COVID-19 numbers fall and recoveries surge, but the Middle East puzzle baffles

COVID-19: Two more test coronavirus positive in Kerala
Health Minister K K Shailaja

Thiruvananthapuram: Like a torn kite that has very nearly touched the ground but is still kept floating by the breeze, the daily tally of fresh COVID-19 cases in Kerala gives the impression of a contagion at its last gasp. On Sunday, quite in keeping with the low single digit figures in the previous days, only two have tested positive; one each in Kannur and Kasaragod.

And both are foreign returnees, one from Abu Dhabi and the other from Dubai. With these two positive cases, the total confirmed cases in Kerala has crossed the 400 mark; now it is 401.

On the other hand, recovery has continued its buoyant upswing. As has been the trend in the last eight days, recovery far outstripped the new cases on Sunday, too. On the day, 13 had recovered, more than six times the new cases declared. Now, 270 or nearly 68 per cent of the total confirmed cases have survived the virus.

Of the 13 who shrugged off the virus on Sunday, eight are in Kasaragod, bringing down the total active cases in the northernmost district to 46. This also brings the district, which had 169 confirmed cases, almost level with Kannur, which now has 45 active cases.

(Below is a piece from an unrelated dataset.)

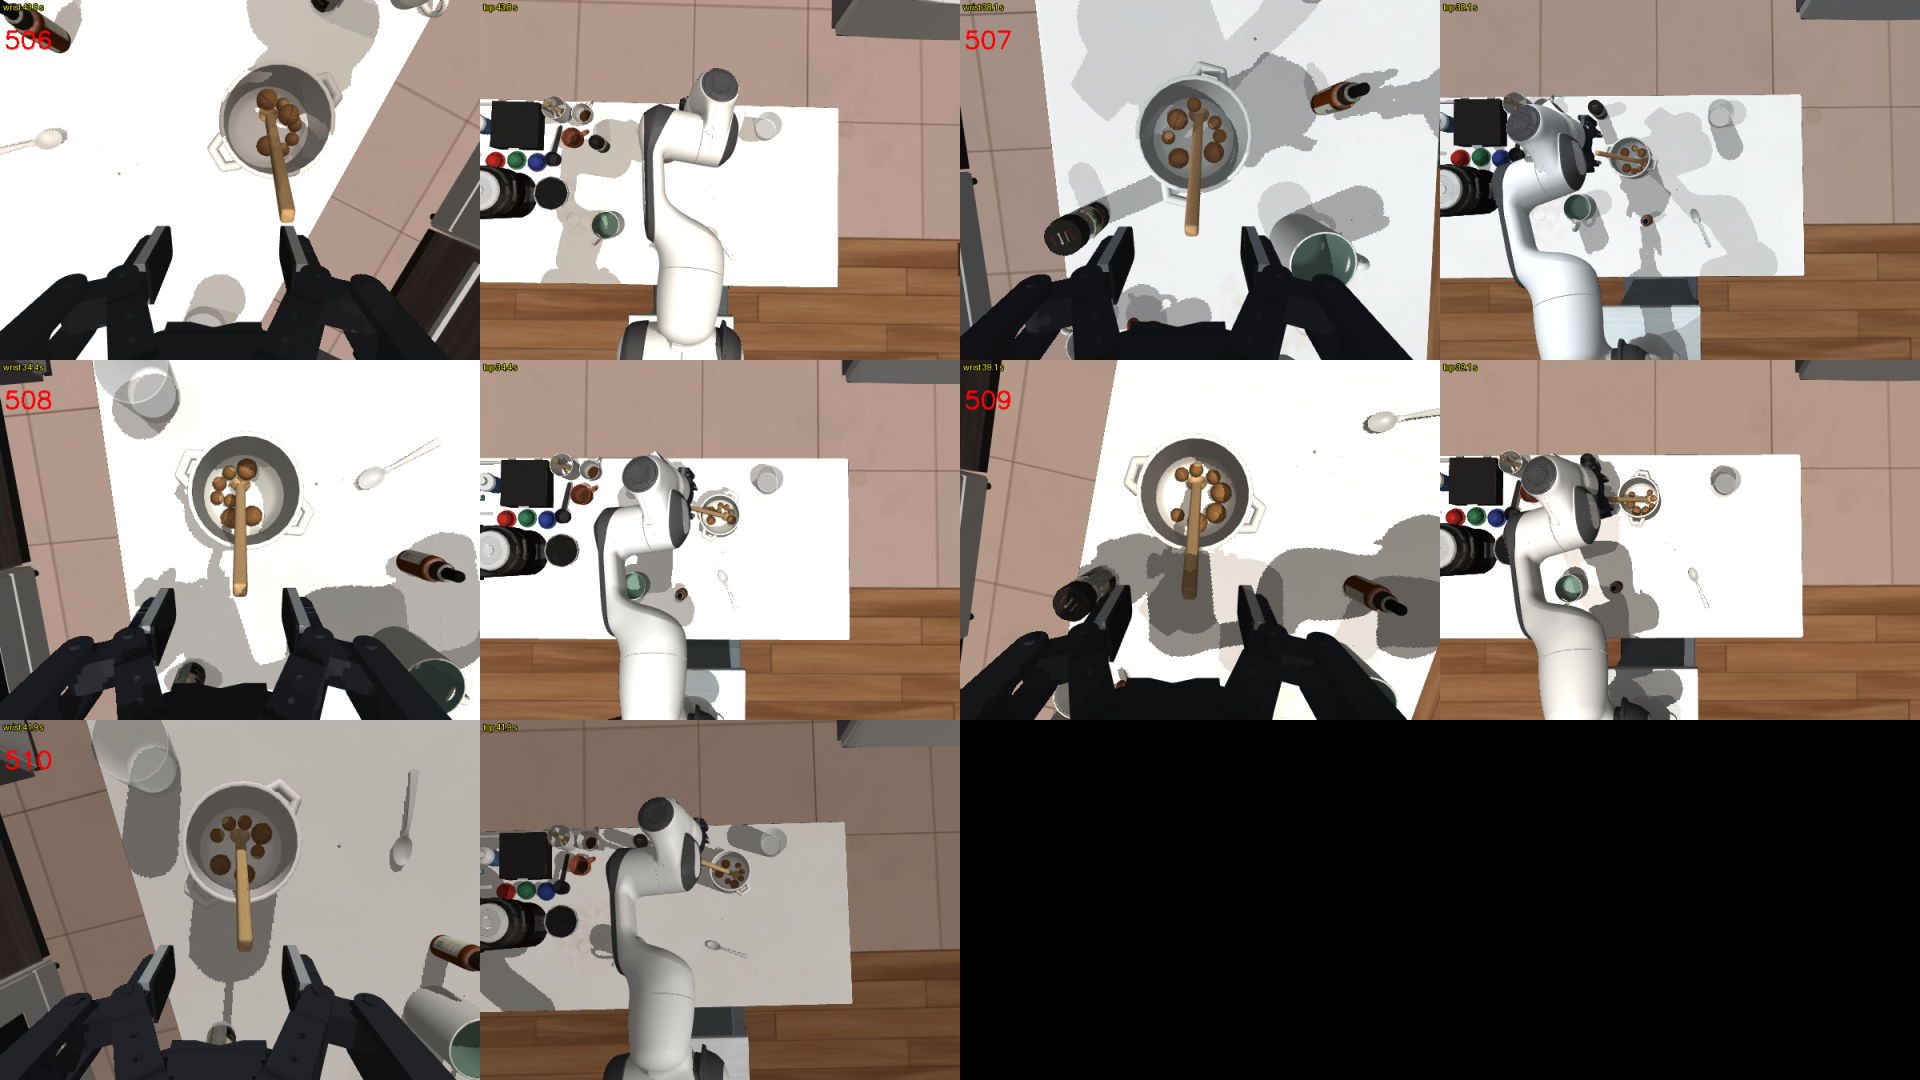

Kannur's recovery had been relatively slow. If eight Kasaragod patients had recovered on Sunday, only three had recovered in Kannur. If 73 per cent of the infected had recovered in Kasaragod, the recovery rate for Kannur is only 47 per cent.

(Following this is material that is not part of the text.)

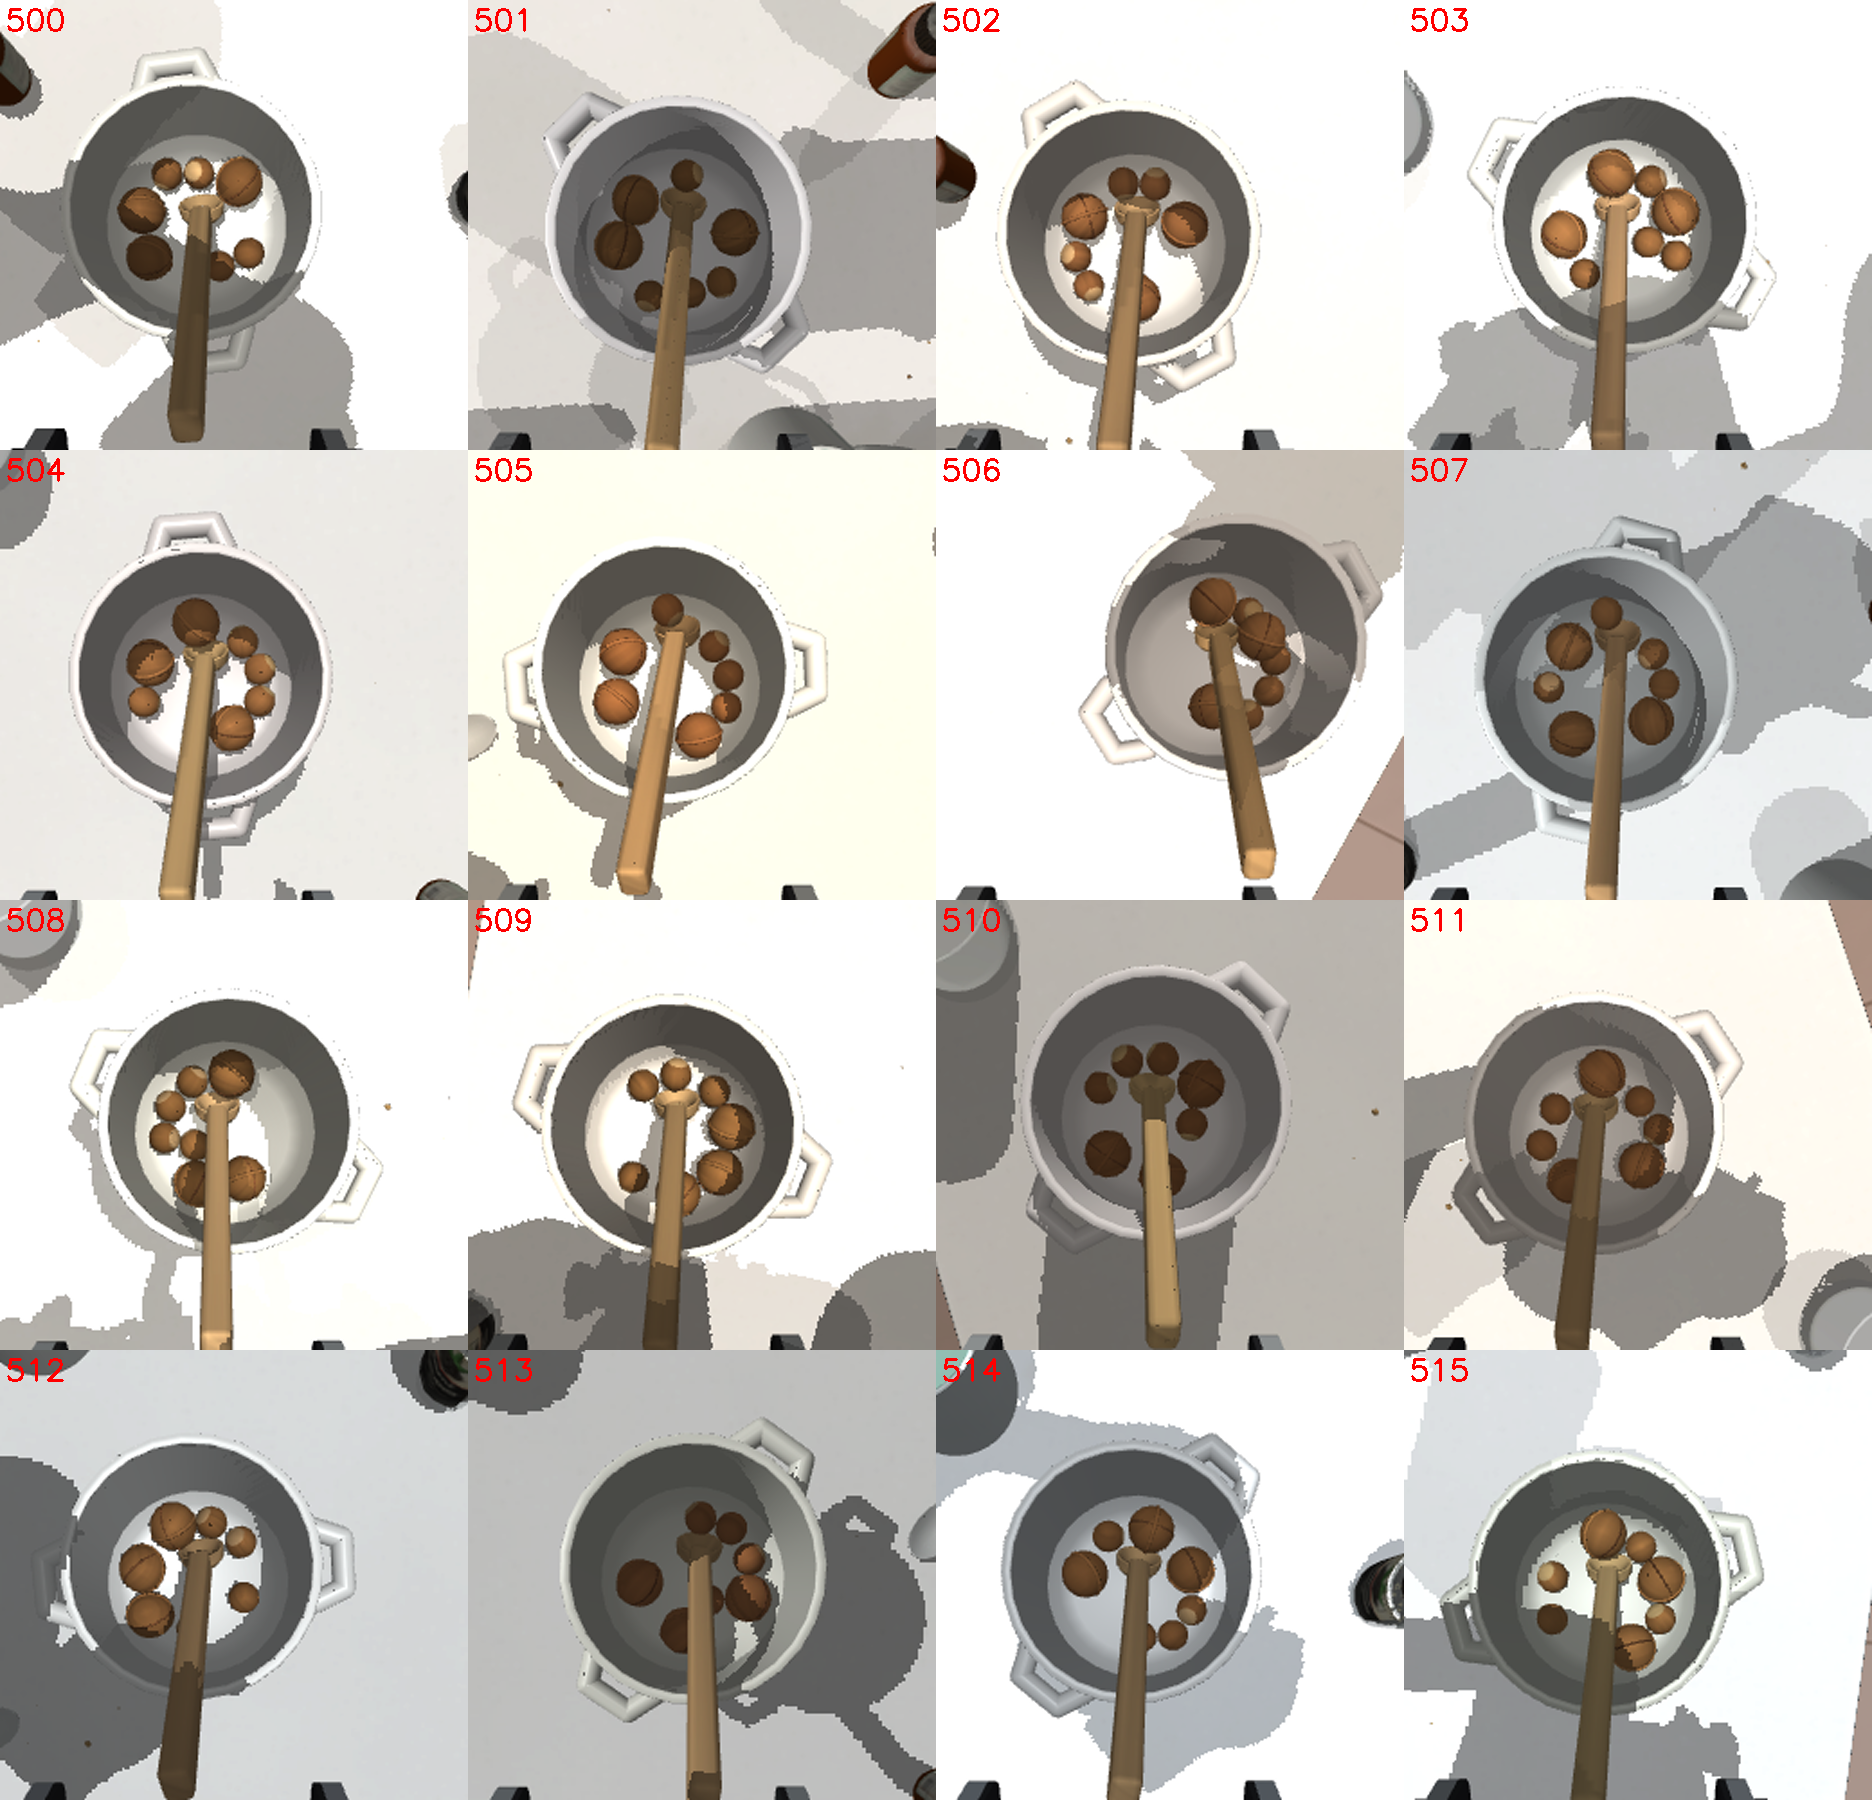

One each in Malappuram and Thrissur, too, had beaten back the virus. With the recovery recorded on Sunday, Thrissur becomes the third district in Kerala with zero COVID-19 cases; the district had 13 confirmed cases.

Middle East conundrum

Nonetheless, the continued emergence of positive cases among the quarantined foreign returnees has baffled health officials. Over 30 returnees have tested positive after April 7, the time when the WHO-prescribed maximum incubation period of the last person who landed in Kerala was supposed to end.

Officially, health officials have put up a brave front. "These people are not in the least infective, and are mostly asymptomatic. It is not a matter of worry," top experts Onmanorama talked to said.

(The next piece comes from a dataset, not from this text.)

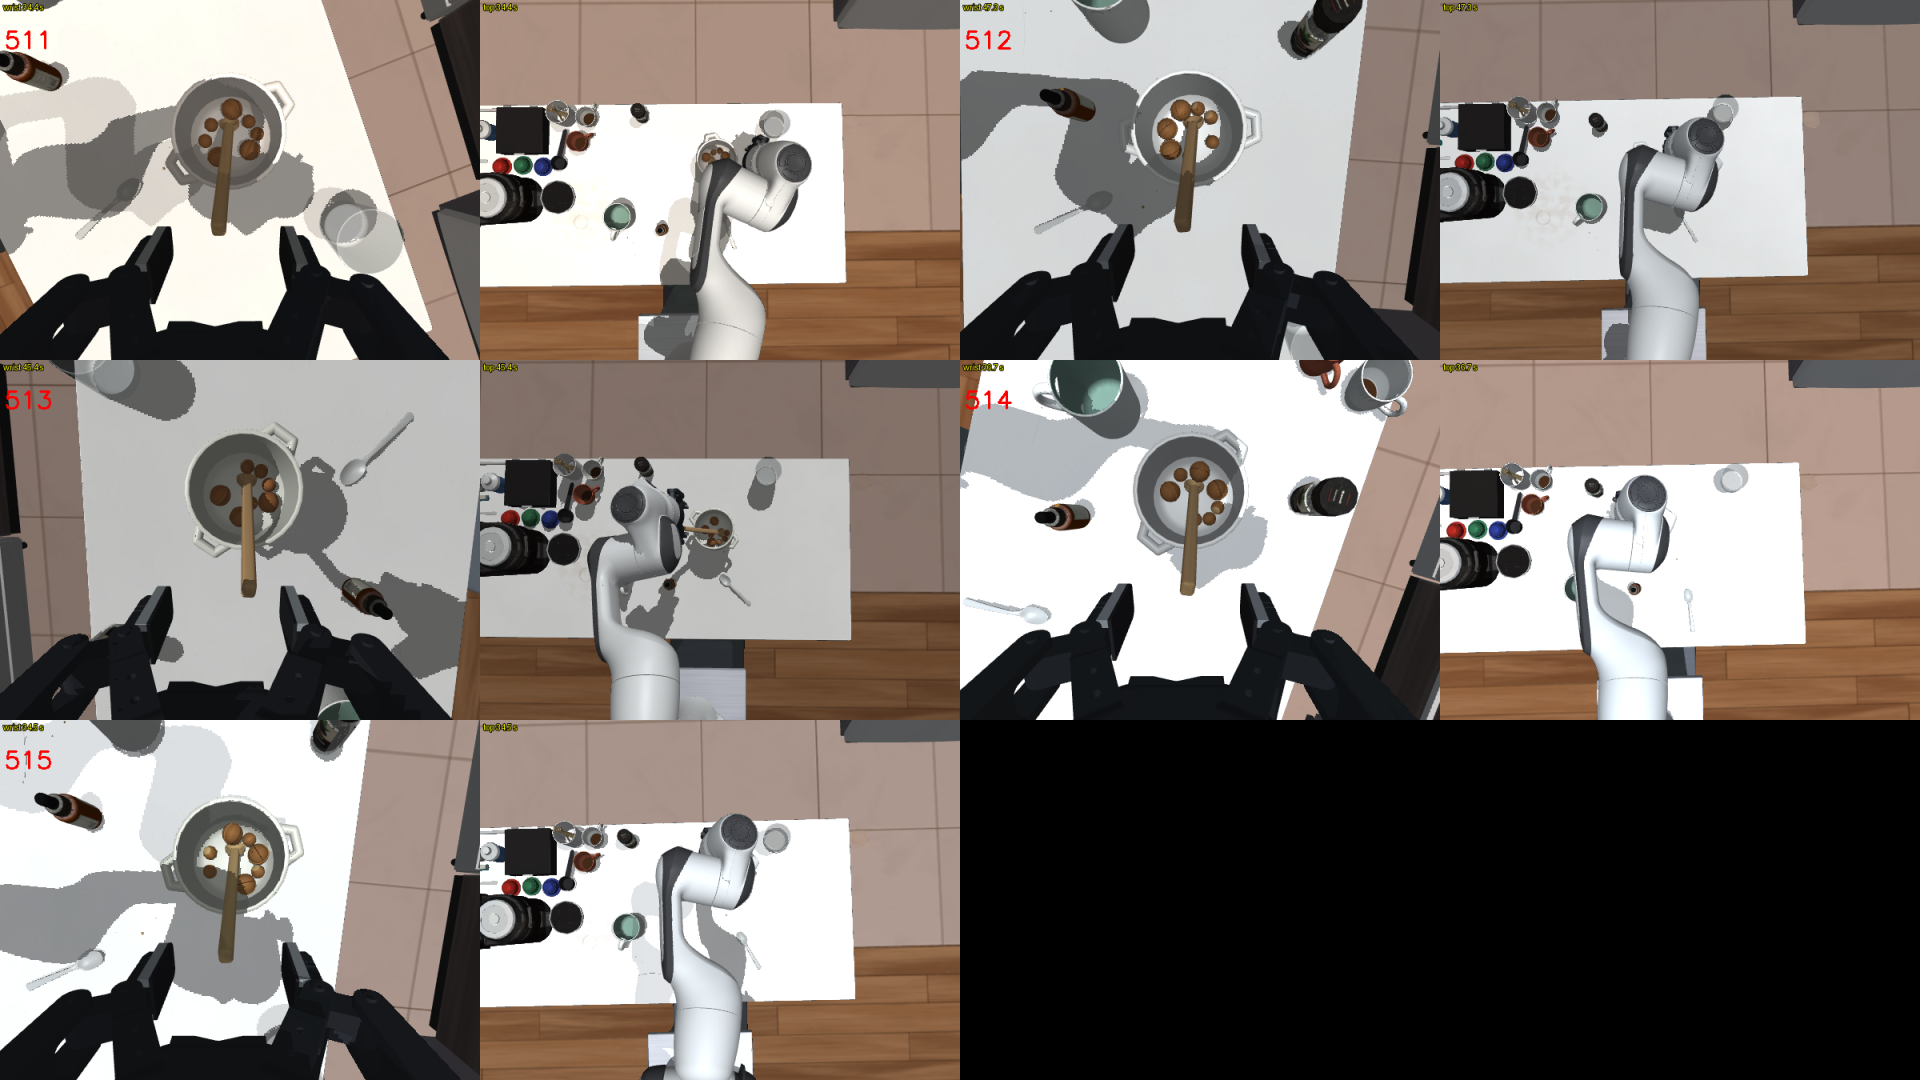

However, two returnees based in Kozhikode's Edacherry who had tested positive after 27 and 28 days of their return had infected their entire families. Health experts now say that prolonged incubation period is also a sign that the viral load is negligible. Nonetheless, they have no convincing answer to the Edacherry factor. “I should be considered highly rare,” is what a top official said.

Re-prioritise testing

Even then some experts with the Health Department feel that all foreign returnees in quarantine should have been tested after they had completed 14 days in quarantine whether symptomatic or not. "It is still not too late. We now have 55,590 people under surveillance. At least 10 per cent of them would be foreign returnees. Let us test them on an emergency basis and, if they are found infected, we can swiftly isolate them in hospitals and quarantine their immediate contacts and test them," another top health official said.

Nonetheless, the current pattern of testing is a major hindrance. "Now we do a lot of tests on those admitted in hospitals. The ICMR protocol is that two back to back tests should show negative for a person to be discharged. This is both a waste of time and resources," the official said. “We should use the tests more on quarantined people than those in hospitals who have freed of their symptoms,” he added.

Home freedom

The quality of home quarantine is another matter of concern. Many of the foreign returnees, it has been found, mingle quite freely with their family members. The Health Department has specified that a person under home quarantine should have a bath-attached room and is not supposed to come out of that room. This is followed mostly in the breach.


"In some cases it has also been found that these returnees had started going out after 14 days, unaware that their quarantine period is 28 days," the health official said.